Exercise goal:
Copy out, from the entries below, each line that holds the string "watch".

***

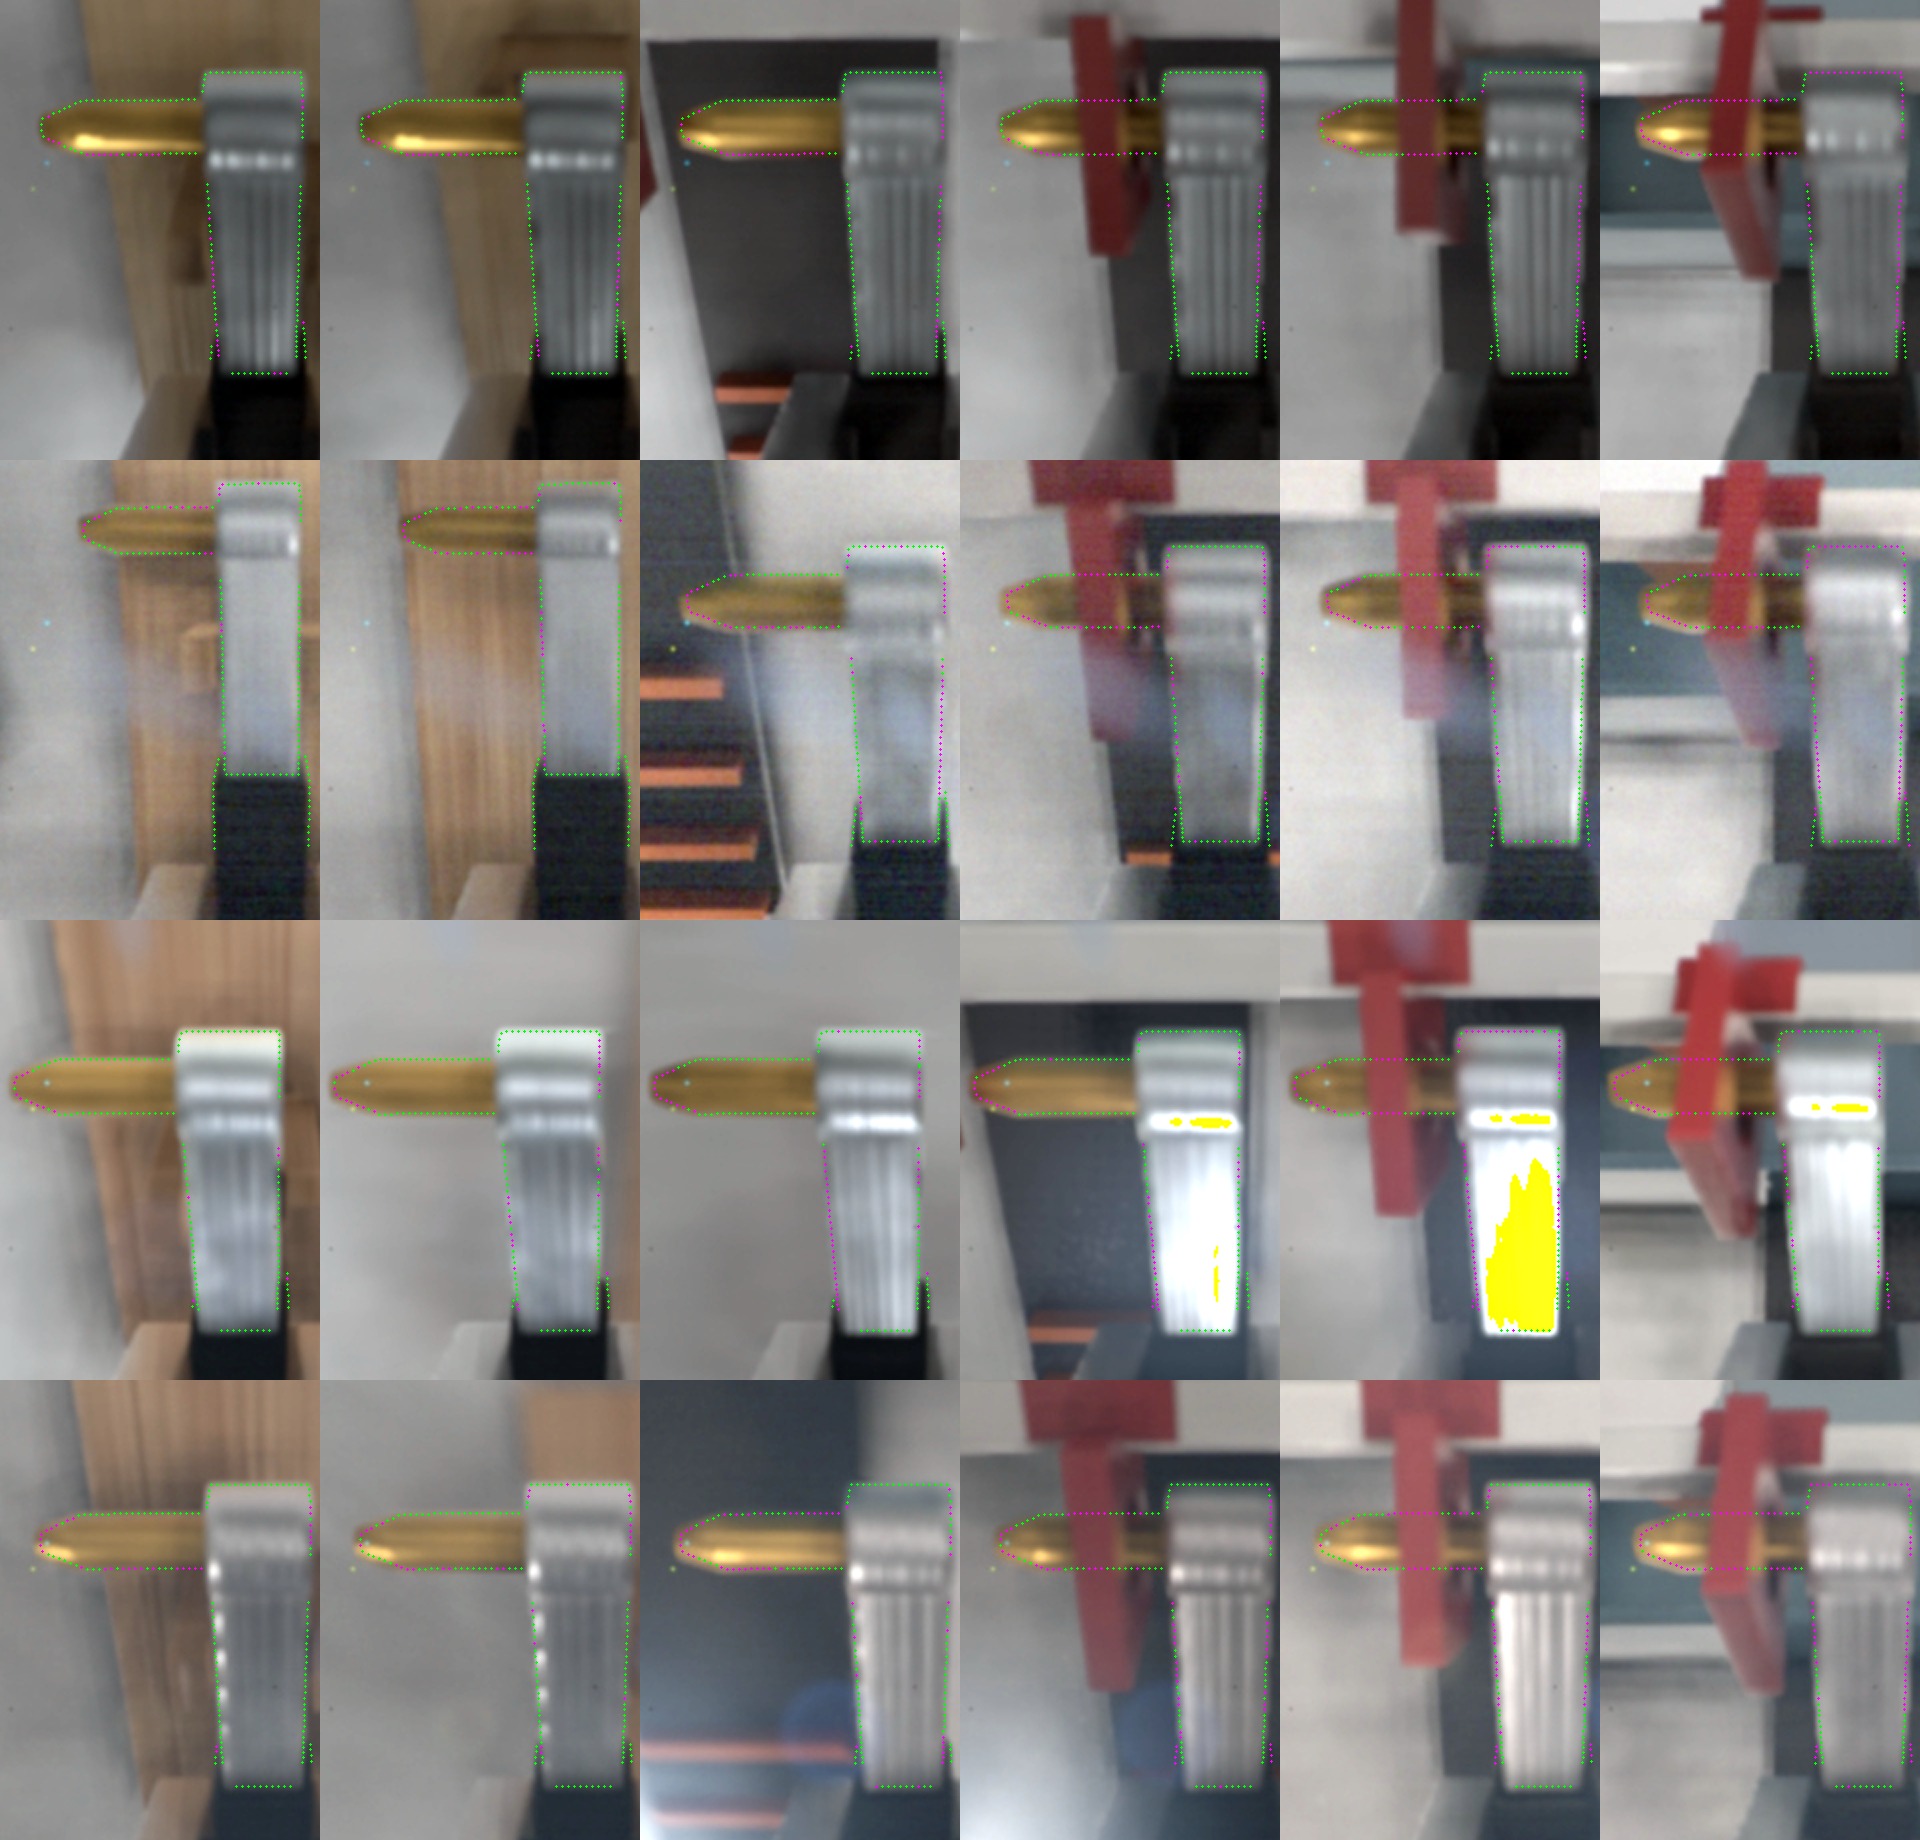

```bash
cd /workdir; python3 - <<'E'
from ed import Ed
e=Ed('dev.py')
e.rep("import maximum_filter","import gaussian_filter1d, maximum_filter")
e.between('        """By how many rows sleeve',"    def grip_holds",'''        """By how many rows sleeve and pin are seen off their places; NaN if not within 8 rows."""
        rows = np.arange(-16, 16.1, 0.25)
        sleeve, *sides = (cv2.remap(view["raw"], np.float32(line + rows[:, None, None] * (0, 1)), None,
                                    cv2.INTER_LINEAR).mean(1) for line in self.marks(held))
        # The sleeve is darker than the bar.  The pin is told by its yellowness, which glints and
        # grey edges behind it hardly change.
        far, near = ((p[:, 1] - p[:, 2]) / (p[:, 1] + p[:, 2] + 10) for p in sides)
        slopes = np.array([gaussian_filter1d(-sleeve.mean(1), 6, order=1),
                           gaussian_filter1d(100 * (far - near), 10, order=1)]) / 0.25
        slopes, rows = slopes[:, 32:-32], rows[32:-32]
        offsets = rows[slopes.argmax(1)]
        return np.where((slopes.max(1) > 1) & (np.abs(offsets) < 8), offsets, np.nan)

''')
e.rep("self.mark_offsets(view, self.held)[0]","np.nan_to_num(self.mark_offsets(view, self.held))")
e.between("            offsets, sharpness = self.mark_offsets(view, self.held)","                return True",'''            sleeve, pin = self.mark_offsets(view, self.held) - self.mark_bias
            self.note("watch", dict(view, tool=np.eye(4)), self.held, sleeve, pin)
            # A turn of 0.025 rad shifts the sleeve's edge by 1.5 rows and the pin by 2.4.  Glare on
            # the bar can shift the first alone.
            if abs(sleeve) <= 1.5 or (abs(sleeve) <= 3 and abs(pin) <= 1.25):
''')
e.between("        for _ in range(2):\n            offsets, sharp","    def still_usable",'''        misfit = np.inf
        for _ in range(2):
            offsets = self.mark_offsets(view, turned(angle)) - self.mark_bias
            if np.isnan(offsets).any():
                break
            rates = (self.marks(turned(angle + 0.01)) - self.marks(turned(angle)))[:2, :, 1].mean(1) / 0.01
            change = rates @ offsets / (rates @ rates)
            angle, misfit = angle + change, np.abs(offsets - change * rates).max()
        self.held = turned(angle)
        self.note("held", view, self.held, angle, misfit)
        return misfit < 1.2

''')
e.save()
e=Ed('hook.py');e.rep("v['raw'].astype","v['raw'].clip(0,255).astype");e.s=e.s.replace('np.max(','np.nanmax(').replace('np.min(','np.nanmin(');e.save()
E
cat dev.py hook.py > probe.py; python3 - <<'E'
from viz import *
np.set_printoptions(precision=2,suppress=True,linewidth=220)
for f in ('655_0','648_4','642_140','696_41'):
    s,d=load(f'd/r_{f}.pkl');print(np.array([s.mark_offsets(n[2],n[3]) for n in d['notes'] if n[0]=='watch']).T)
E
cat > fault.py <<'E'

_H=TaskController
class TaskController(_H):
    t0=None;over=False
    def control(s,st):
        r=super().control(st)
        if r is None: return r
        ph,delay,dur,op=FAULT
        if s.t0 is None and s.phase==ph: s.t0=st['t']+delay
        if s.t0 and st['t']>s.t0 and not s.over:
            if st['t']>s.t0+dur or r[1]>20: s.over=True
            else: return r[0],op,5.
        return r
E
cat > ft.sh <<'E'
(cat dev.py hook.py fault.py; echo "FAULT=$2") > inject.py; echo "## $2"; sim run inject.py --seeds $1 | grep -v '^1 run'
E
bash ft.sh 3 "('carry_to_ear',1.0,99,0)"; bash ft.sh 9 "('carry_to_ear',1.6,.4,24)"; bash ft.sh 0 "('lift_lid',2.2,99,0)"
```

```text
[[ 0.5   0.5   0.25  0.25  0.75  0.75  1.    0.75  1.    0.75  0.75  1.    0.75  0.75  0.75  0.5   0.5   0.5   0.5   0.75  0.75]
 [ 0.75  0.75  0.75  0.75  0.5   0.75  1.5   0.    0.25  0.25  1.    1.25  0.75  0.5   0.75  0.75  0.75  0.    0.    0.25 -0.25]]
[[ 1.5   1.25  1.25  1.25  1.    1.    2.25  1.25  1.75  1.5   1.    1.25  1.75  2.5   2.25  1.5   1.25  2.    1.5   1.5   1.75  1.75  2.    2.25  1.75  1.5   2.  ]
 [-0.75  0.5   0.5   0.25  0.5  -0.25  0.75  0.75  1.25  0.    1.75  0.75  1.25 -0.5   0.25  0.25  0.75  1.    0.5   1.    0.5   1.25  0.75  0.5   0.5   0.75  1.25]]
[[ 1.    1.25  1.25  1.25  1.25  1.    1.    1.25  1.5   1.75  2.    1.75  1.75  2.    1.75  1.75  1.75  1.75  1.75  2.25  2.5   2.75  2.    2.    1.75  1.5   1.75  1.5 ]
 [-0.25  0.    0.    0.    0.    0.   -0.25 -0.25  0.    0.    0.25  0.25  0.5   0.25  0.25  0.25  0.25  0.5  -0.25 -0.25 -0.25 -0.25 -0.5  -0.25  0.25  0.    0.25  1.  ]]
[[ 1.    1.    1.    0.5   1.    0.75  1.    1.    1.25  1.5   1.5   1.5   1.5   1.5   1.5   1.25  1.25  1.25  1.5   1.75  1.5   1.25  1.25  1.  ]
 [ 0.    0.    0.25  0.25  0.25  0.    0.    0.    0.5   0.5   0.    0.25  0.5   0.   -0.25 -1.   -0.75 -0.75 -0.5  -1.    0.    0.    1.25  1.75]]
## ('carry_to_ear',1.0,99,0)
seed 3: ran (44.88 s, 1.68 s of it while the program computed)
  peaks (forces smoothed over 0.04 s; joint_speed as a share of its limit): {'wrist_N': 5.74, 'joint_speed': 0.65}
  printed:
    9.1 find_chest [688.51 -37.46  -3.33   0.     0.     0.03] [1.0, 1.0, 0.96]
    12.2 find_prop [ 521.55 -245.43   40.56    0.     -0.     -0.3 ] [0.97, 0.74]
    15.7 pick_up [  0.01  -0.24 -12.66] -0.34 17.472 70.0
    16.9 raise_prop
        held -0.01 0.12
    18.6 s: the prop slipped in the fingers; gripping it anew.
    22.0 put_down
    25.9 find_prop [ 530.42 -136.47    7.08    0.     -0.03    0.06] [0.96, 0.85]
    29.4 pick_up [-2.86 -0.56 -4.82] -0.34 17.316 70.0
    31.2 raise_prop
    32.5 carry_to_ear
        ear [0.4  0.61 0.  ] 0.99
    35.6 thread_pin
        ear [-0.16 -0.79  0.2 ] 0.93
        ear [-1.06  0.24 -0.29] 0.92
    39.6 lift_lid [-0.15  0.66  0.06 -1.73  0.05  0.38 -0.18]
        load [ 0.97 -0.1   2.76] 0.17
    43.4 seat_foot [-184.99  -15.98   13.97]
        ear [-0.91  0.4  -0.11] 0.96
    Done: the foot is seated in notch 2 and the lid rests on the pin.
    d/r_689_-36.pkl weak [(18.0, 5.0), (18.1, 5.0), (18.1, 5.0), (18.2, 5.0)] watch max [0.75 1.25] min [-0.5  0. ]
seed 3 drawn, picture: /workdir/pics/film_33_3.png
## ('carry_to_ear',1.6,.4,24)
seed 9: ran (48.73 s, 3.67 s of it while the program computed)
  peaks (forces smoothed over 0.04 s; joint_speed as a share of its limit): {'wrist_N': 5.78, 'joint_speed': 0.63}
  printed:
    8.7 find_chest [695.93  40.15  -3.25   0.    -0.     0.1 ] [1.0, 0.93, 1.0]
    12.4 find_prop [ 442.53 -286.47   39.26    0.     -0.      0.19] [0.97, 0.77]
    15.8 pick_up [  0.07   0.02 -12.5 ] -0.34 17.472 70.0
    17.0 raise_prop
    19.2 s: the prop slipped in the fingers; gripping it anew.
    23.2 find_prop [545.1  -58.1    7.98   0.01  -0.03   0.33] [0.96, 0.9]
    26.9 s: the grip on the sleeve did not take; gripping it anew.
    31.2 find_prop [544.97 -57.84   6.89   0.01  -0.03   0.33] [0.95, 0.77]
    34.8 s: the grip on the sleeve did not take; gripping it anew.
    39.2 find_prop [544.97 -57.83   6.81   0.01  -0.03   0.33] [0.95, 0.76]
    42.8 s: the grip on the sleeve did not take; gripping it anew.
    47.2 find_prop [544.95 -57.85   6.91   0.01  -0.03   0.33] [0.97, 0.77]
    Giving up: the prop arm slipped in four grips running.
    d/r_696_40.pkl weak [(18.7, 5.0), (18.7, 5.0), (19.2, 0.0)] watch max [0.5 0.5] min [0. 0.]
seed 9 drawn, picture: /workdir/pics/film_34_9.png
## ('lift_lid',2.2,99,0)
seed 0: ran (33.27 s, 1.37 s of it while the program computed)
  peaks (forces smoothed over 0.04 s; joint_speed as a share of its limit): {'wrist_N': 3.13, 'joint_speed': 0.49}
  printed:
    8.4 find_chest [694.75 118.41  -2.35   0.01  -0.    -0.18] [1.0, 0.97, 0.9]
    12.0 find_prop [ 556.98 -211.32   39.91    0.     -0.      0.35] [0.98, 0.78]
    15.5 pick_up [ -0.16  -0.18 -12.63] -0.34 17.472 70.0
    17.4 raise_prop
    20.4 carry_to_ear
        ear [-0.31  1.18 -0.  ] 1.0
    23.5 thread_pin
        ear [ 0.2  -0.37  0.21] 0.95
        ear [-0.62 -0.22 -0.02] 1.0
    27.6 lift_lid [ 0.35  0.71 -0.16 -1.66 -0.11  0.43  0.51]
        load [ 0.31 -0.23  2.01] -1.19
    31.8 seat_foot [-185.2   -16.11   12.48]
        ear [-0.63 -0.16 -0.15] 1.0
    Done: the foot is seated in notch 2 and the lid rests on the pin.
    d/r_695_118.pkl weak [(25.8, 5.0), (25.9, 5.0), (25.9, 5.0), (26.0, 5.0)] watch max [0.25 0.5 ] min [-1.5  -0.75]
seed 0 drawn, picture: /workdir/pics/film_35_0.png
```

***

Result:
            self.note("watch", dict(view, tool=np.eye(4)), self.held, sleeve, pin)
    s,d=load(f'd/r_{f}.pkl');print(np.array([s.mark_offsets(n[2],n[3]) for n in d['notes'] if n[0]=='watch']).T)
    d/r_689_-36.pkl weak [(18.0, 5.0), (18.1, 5.0), (18.1, 5.0), (18.2, 5.0)] watch max [0.75 1.25] min [-0.5  0. ]
    d/r_696_40.pkl weak [(18.7, 5.0), (18.7, 5.0), (19.2, 0.0)] watch max [0.5 0.5] min [0. 0.]
    d/r_695_118.pkl weak [(25.8, 5.0), (25.9, 5.0), (25.9, 5.0), (26.0, 5.0)] watch max [0.25 0.5 ] min [-1.5  -0.75]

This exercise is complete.